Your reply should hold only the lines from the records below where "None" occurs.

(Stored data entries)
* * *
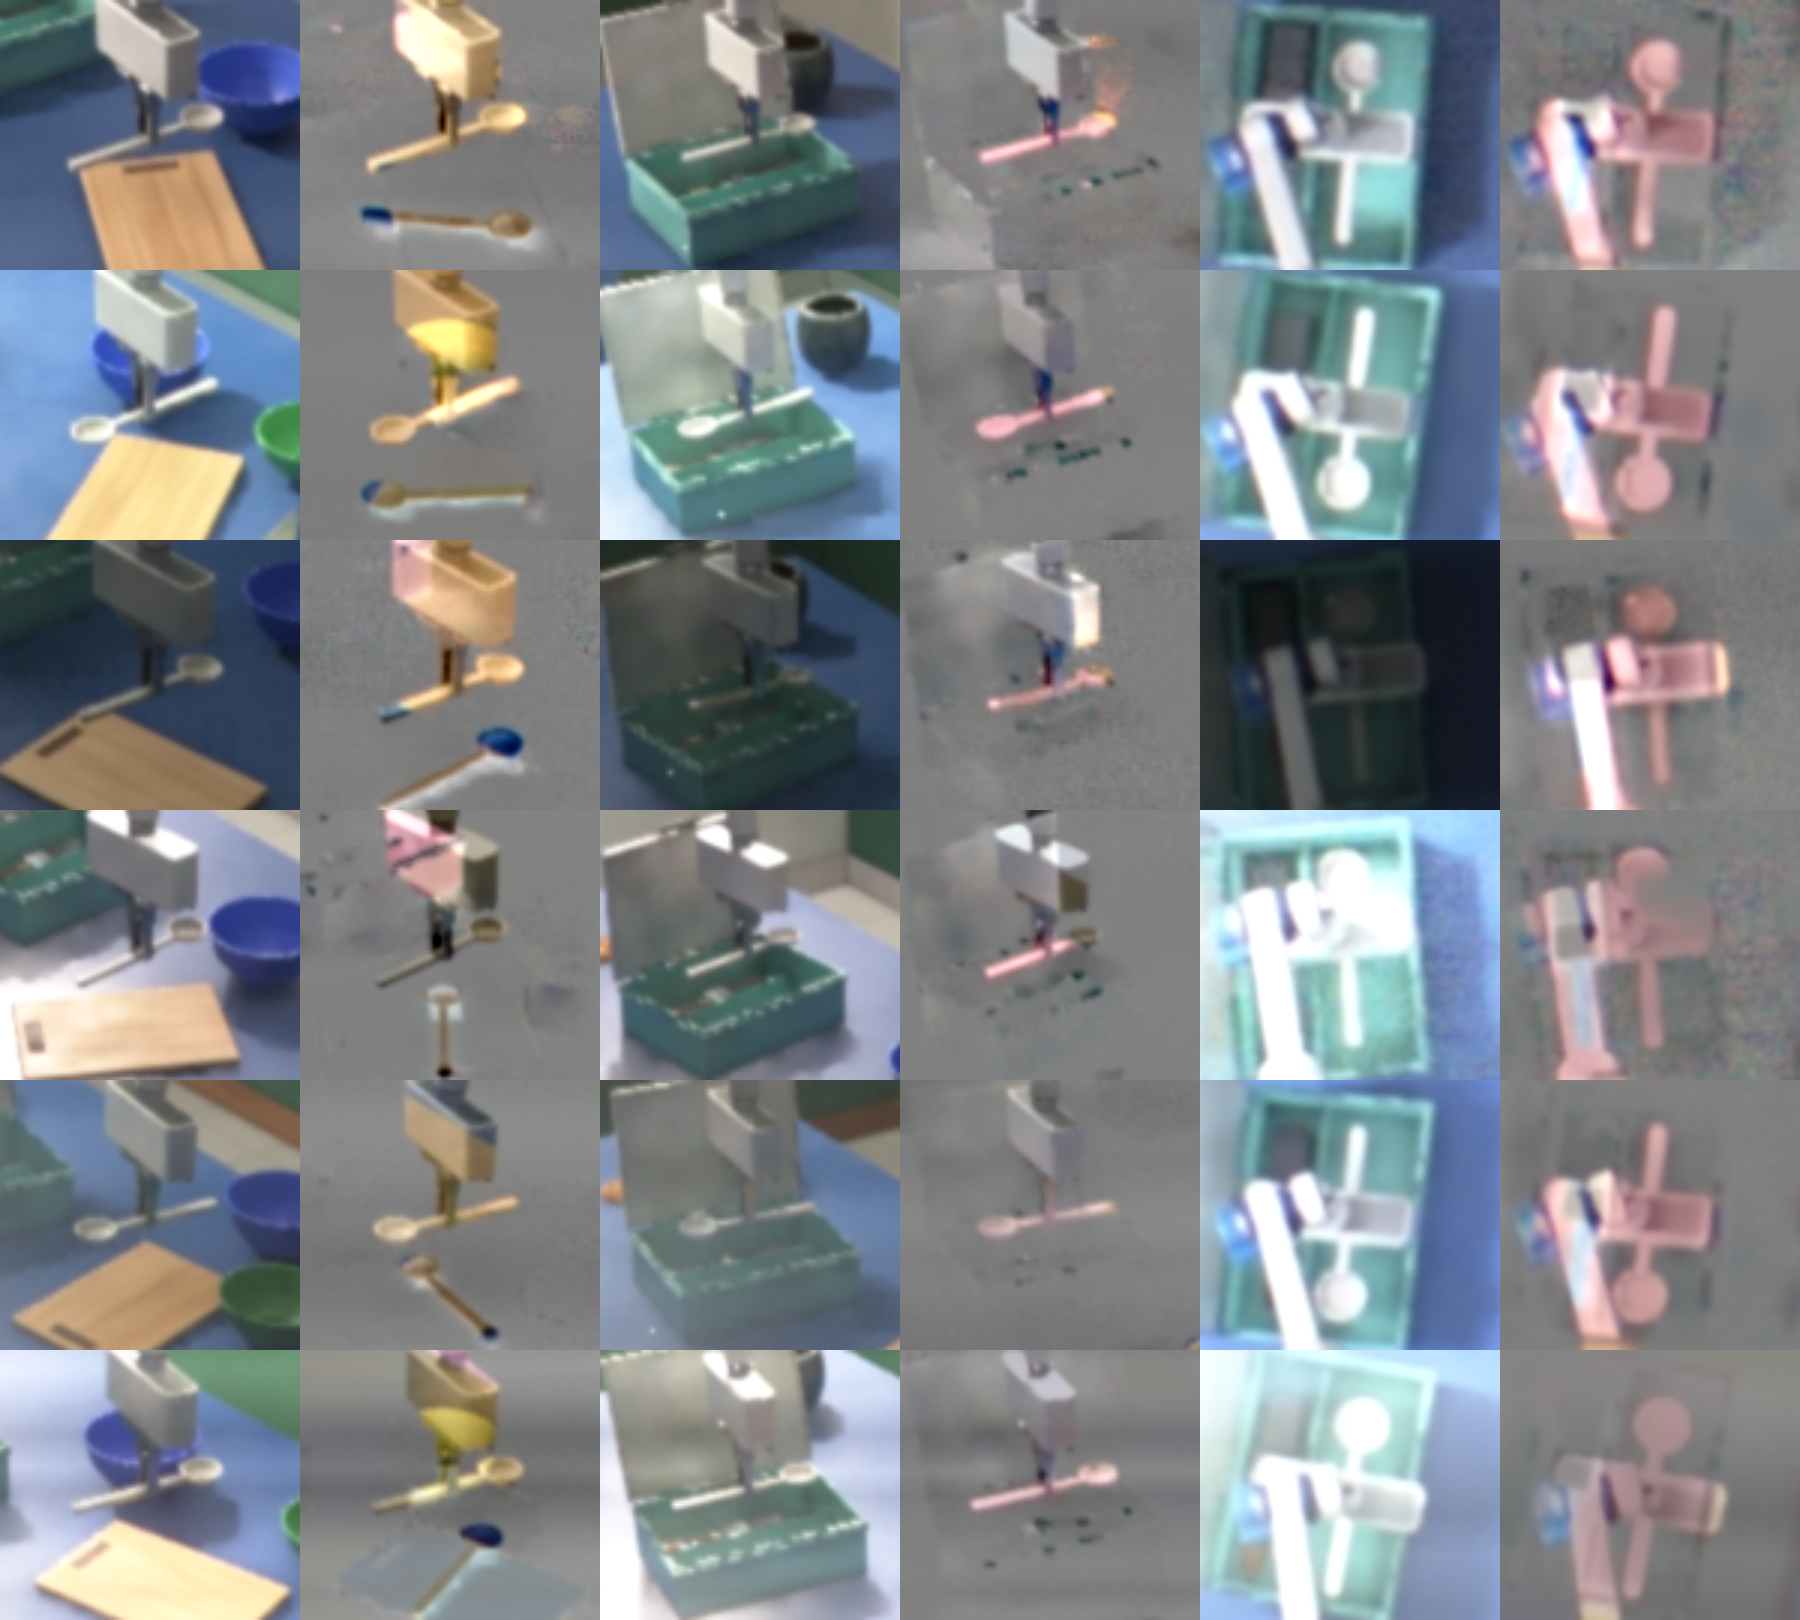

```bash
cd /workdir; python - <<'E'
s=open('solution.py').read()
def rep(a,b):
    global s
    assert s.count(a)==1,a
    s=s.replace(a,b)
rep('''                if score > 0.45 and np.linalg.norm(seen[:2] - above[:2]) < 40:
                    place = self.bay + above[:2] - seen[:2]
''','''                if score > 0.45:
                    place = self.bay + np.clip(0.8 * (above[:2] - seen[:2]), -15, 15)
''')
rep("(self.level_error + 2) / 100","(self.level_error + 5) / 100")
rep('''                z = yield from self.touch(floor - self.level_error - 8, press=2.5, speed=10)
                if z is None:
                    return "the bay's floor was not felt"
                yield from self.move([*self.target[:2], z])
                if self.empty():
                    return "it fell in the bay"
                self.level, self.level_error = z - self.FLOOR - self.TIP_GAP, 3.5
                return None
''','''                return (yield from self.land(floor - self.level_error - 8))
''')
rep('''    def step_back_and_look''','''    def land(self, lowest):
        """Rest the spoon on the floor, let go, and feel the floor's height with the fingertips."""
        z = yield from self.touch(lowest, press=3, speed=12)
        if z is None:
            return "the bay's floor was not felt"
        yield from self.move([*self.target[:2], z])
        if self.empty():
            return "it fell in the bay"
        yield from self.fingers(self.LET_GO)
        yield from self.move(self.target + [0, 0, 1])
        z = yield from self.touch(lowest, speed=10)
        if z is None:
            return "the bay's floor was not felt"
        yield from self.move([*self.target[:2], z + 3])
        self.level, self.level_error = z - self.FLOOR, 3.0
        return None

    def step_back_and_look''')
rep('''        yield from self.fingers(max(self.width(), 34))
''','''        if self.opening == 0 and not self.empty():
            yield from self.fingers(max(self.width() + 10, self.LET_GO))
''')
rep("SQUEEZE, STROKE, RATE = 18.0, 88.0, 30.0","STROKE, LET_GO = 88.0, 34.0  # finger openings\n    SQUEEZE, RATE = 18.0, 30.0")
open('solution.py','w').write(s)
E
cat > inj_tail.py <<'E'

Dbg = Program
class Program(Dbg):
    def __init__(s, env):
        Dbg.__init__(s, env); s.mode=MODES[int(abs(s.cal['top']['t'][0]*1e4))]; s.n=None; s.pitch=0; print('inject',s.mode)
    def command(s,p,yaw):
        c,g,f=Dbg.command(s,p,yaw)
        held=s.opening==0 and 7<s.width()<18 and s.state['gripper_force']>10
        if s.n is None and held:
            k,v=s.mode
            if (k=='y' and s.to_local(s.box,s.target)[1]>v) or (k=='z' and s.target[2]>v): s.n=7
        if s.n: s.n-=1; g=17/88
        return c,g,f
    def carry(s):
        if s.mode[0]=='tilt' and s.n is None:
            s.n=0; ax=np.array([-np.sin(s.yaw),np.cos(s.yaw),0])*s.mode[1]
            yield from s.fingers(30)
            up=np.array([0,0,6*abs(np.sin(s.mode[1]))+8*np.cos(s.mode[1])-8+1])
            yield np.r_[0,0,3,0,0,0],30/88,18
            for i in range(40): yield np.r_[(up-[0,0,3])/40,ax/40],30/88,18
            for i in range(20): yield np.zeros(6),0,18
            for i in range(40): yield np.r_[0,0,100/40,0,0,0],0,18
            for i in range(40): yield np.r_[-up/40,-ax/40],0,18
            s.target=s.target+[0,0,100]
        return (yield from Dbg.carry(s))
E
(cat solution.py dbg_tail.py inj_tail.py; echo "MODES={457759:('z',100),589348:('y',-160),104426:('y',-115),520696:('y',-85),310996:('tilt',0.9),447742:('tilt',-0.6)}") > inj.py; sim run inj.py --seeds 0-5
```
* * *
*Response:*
                if z is None:
                return None
        if z is None:
        if z is None:
        return None
        Dbg.__init__(s, env); s.mode=MODES[int(abs(s.cal['top']['t'][0]*1e4))]; s.n=None; s.pitch=0; print('inject',s.mode)
        if s.n is None and held:
        if s.mode[0]=='tilt' and s.n is None:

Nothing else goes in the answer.